Department of Cardiology, Leiden University Medical Center, The Netherlands; Netherlands Heart Institute, Utrecht, The Netherlands.
Department of Radiotherapy, Leiden University Medical Center, The Netherlands.
Radiother Oncol. 2017 Oct;125(1):55-61. doi: 10.1016/j.radonc.2017.09.008. Epub 2017 Oct 4.

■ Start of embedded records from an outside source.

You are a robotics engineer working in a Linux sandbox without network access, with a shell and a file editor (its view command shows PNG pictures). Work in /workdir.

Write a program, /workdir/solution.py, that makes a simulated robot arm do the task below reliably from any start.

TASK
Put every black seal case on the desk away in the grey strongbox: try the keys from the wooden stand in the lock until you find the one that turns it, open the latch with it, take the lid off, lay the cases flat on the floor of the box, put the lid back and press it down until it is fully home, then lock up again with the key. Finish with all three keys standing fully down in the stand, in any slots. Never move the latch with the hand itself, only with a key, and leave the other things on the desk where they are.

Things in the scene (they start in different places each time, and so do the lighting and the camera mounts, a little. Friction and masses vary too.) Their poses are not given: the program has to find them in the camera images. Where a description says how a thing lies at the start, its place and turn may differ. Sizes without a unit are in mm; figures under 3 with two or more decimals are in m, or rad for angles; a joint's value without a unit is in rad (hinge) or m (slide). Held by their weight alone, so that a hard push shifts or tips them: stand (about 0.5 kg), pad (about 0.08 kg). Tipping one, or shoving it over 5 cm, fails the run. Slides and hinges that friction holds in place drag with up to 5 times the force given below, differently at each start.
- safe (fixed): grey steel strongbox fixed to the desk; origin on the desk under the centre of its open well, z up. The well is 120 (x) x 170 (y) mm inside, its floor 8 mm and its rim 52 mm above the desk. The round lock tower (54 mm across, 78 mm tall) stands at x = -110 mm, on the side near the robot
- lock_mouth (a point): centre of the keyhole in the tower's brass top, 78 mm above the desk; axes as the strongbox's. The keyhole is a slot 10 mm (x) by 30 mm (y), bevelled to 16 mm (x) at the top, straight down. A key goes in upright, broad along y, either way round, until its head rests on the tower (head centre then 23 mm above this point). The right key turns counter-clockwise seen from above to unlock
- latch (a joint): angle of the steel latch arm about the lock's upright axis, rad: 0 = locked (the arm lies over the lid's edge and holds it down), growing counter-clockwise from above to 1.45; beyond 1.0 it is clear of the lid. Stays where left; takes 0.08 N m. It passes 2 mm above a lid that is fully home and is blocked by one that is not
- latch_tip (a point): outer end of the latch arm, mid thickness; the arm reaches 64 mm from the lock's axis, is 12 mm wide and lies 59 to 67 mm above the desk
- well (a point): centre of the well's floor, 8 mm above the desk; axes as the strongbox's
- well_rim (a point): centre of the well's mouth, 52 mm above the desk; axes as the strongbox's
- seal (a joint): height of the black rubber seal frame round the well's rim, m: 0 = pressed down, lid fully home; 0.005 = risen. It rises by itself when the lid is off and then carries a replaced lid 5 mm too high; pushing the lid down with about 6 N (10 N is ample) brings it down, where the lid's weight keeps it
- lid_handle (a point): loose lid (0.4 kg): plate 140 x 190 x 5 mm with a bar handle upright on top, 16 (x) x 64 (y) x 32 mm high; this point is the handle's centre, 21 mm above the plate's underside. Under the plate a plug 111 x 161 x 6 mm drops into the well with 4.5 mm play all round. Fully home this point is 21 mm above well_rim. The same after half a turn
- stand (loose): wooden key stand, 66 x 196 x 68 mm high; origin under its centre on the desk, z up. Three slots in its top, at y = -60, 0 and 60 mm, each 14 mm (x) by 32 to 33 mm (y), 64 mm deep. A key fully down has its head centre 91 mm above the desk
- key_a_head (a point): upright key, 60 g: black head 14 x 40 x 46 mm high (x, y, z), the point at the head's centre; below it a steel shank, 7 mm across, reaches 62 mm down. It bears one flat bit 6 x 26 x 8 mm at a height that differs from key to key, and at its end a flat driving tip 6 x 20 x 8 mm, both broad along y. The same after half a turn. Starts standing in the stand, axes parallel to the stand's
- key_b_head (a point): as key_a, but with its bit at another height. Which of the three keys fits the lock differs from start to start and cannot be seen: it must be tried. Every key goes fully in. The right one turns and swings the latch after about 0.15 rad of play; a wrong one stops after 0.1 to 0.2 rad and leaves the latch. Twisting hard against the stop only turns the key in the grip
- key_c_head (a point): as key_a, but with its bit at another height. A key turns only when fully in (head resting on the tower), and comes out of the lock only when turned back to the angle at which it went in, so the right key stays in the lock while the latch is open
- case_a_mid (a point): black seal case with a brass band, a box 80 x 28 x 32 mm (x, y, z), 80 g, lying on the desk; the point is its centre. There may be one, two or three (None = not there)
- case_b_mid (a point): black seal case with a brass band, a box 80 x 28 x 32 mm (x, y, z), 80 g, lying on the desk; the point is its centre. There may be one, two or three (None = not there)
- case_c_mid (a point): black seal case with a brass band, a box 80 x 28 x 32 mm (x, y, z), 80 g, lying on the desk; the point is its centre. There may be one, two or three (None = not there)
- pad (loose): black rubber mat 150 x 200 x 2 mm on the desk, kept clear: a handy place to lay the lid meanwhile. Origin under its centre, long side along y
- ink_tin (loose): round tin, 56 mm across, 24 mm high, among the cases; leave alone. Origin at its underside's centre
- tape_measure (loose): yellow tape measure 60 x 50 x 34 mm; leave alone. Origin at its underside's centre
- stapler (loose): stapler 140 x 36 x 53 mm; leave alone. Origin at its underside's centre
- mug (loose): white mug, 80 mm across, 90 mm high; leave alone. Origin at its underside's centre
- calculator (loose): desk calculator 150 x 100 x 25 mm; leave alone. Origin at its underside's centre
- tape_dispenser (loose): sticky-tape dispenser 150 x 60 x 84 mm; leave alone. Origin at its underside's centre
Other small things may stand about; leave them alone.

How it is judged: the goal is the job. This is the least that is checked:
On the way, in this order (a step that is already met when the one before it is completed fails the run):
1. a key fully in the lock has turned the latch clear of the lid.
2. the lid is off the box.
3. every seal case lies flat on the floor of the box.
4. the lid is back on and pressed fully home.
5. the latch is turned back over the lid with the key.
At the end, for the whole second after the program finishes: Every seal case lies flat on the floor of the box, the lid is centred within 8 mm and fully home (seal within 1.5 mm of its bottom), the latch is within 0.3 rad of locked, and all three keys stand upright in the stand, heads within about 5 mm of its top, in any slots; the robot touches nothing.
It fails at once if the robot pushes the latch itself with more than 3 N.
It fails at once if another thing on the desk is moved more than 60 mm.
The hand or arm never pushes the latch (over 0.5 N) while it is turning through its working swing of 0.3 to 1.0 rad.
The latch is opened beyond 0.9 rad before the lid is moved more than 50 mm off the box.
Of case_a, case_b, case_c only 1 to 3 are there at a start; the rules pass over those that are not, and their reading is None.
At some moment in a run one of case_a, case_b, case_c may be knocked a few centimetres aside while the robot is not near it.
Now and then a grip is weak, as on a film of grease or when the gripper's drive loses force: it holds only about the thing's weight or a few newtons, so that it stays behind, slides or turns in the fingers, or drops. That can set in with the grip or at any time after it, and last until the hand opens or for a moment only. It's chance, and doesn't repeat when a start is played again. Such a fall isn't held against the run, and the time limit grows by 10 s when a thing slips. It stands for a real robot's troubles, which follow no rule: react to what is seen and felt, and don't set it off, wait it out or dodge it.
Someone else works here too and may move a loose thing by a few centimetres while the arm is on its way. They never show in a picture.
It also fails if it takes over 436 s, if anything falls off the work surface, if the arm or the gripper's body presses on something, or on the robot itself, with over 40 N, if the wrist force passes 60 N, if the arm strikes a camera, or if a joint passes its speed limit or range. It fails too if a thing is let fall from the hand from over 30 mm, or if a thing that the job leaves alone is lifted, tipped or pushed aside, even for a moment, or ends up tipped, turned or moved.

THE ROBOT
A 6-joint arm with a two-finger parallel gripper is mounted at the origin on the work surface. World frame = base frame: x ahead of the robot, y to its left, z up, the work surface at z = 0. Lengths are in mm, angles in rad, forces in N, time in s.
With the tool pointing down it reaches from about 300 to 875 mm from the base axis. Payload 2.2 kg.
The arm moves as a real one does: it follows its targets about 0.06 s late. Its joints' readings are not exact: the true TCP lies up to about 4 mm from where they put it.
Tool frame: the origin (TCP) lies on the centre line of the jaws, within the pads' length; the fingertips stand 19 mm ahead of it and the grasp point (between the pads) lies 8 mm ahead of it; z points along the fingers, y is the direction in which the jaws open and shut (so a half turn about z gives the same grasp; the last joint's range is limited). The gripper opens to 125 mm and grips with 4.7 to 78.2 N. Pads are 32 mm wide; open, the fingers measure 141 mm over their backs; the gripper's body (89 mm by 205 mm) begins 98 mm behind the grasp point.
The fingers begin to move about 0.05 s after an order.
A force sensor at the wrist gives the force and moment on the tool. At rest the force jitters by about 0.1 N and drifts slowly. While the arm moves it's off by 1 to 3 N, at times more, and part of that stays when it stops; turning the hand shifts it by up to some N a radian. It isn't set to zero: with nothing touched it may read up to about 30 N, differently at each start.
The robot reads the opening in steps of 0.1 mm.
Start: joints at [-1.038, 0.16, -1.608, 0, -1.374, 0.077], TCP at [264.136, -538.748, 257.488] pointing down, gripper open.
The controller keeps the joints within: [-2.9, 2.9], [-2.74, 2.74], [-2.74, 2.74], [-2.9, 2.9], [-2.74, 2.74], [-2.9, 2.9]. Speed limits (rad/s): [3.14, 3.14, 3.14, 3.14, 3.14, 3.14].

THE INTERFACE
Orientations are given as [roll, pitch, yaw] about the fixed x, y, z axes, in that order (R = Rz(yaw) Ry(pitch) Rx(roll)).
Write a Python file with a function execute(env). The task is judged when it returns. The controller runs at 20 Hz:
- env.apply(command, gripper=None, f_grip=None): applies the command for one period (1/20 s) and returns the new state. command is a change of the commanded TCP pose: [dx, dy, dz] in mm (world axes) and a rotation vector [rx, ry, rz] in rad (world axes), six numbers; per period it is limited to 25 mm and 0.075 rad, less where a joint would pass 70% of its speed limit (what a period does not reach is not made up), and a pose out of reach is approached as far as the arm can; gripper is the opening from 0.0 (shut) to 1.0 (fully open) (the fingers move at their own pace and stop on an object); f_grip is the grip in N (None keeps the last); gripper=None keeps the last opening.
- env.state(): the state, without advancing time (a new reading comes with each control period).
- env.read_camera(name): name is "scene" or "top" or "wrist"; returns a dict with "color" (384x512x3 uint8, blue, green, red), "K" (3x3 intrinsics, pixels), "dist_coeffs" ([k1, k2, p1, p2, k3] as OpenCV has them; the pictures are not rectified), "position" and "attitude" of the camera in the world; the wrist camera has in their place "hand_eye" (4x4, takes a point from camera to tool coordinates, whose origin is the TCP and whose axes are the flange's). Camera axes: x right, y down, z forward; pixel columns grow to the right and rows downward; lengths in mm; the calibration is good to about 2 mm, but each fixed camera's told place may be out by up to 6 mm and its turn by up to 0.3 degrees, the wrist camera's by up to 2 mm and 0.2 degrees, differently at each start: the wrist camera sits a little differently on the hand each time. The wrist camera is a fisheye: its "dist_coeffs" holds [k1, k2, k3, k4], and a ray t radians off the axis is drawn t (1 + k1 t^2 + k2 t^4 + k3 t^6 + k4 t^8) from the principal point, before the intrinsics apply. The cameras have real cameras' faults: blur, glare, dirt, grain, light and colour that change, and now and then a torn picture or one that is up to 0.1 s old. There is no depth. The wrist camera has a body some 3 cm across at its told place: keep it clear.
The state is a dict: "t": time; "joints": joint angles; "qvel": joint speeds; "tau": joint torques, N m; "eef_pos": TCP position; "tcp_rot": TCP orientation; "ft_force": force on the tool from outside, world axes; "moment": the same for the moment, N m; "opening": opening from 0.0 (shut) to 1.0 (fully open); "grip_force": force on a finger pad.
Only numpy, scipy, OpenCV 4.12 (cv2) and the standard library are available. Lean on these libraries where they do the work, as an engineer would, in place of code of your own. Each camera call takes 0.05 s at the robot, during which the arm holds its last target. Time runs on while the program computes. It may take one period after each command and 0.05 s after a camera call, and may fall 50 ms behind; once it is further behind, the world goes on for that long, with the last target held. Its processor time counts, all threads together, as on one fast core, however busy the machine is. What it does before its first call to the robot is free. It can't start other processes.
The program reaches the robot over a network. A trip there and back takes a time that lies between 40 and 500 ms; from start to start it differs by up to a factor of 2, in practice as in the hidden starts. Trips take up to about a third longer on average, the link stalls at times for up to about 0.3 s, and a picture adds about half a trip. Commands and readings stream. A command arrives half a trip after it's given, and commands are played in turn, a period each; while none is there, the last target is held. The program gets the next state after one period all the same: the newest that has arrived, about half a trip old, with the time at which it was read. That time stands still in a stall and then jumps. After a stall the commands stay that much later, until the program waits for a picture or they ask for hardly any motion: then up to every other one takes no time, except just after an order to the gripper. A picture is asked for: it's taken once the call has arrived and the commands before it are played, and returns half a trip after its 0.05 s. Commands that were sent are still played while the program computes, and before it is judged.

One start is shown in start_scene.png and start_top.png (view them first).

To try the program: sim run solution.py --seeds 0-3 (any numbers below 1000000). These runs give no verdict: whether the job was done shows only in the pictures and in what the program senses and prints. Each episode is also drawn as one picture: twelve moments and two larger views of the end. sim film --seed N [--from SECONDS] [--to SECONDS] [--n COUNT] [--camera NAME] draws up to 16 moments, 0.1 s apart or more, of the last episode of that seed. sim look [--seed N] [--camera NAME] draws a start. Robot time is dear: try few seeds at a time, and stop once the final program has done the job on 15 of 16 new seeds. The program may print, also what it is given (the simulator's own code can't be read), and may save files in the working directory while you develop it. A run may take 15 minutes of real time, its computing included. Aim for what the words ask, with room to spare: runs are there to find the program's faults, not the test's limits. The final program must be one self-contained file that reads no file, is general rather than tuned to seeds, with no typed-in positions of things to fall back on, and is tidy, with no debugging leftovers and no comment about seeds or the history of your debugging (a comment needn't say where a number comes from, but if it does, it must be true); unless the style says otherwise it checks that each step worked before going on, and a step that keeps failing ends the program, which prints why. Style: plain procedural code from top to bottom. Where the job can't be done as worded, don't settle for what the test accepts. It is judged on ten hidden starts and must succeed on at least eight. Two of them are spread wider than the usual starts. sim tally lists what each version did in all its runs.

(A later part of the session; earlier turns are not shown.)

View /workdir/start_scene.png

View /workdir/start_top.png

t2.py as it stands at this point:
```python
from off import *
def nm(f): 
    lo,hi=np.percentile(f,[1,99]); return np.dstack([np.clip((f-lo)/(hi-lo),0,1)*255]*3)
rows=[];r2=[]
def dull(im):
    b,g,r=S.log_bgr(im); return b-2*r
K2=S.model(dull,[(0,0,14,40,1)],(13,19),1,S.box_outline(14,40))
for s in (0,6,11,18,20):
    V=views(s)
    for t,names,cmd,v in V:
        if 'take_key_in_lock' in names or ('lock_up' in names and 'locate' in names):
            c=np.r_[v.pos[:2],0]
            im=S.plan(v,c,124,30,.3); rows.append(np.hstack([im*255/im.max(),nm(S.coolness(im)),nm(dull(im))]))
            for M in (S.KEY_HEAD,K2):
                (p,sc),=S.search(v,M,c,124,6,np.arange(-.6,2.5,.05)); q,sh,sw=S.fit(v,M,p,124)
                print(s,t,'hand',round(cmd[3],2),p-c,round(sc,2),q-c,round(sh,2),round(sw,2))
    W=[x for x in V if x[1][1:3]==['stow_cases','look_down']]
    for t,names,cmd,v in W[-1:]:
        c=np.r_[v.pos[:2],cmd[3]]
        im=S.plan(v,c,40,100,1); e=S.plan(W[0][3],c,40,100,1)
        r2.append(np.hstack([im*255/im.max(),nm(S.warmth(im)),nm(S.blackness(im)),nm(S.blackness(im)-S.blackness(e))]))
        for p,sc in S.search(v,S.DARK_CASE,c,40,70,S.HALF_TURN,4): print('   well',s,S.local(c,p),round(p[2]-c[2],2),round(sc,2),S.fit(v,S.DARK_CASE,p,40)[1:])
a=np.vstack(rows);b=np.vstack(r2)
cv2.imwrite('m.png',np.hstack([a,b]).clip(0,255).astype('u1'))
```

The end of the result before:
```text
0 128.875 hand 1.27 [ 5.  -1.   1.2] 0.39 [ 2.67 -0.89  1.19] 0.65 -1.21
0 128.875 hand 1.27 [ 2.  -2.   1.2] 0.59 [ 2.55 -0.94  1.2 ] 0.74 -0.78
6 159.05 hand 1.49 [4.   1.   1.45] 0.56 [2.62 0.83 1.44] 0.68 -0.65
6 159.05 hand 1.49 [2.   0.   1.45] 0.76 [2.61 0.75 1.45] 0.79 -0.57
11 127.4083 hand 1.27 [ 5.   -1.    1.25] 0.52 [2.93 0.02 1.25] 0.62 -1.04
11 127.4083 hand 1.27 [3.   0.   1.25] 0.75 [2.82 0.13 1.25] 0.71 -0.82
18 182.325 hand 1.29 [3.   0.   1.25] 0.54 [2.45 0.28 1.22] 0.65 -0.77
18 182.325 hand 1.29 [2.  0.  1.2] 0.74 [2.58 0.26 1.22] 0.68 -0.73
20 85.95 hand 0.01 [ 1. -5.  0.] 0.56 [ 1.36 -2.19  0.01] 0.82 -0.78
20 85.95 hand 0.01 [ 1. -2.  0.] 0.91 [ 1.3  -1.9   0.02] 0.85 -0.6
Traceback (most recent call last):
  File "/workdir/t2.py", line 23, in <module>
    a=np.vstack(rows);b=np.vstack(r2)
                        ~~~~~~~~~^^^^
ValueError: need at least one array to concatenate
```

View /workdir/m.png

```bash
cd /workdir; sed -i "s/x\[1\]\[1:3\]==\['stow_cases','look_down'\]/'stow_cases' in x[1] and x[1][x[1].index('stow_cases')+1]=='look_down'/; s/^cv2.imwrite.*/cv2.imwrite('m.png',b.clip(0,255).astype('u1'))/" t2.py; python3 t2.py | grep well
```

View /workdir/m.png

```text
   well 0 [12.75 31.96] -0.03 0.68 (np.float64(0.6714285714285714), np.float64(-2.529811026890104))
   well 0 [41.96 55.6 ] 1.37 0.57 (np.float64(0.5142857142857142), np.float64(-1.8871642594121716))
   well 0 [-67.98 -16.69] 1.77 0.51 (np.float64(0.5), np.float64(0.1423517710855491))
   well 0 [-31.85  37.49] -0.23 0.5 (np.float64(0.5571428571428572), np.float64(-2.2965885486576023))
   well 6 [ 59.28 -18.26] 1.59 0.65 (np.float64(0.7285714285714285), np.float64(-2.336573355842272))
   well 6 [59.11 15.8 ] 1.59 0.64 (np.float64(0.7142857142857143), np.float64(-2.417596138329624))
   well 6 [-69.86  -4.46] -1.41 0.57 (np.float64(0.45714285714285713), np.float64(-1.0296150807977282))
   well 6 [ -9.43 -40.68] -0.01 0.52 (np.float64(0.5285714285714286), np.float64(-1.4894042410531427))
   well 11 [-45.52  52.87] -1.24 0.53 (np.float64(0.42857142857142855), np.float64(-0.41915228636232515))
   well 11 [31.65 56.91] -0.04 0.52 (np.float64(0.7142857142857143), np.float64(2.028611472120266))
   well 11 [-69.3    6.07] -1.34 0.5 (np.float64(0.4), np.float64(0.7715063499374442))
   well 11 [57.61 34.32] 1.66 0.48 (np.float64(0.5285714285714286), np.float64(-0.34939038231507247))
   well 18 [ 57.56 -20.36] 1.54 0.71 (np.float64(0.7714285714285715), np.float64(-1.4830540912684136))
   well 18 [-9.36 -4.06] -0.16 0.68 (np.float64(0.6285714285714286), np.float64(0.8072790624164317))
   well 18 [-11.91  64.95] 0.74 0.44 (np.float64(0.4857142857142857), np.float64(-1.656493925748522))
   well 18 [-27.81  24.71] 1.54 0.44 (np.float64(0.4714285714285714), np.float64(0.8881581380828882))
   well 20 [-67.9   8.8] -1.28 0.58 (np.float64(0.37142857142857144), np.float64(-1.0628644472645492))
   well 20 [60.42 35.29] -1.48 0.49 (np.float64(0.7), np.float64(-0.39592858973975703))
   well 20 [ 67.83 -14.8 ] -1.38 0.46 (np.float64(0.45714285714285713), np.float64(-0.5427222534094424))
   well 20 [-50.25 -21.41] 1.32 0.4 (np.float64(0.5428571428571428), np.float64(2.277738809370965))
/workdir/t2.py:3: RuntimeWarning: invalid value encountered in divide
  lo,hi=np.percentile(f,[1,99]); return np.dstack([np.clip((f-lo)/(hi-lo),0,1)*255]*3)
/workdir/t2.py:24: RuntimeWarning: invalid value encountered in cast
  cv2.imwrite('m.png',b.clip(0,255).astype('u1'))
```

Patients who received chest irradiation for treatment of a malignancy are at increased risk for the development of coronary artery atherosclerosis. Little is known about the anatomical coronary artery plaque characteristics of irradiation induced coronary artery disease (CAD). This study aimed to evaluate potential differences in the presence, extent, severity, composition and location of CAD in patients treated with mediastinal irradiation compared with non-irradiated controls matched on age, gender and cardiovascular risk factors.
Seventy-nine asymptomatic Hodgkin and non-Hodgkin lymphoma survivors, all treated with mediastinal irradiation with or without chemotherapy, who underwent coronary computed tomography angiography (CTA) to exclude or detect CAD were included. Patients were 1:3 matched with non-irradiated controls (n=237) for age, gender, diabetes, hypertension, hypercholesterolemia, family history of CAD and currently smoking. Mean age at cancer diagnosis was 26±9years and age at the time of coronary CTA was 45±11years.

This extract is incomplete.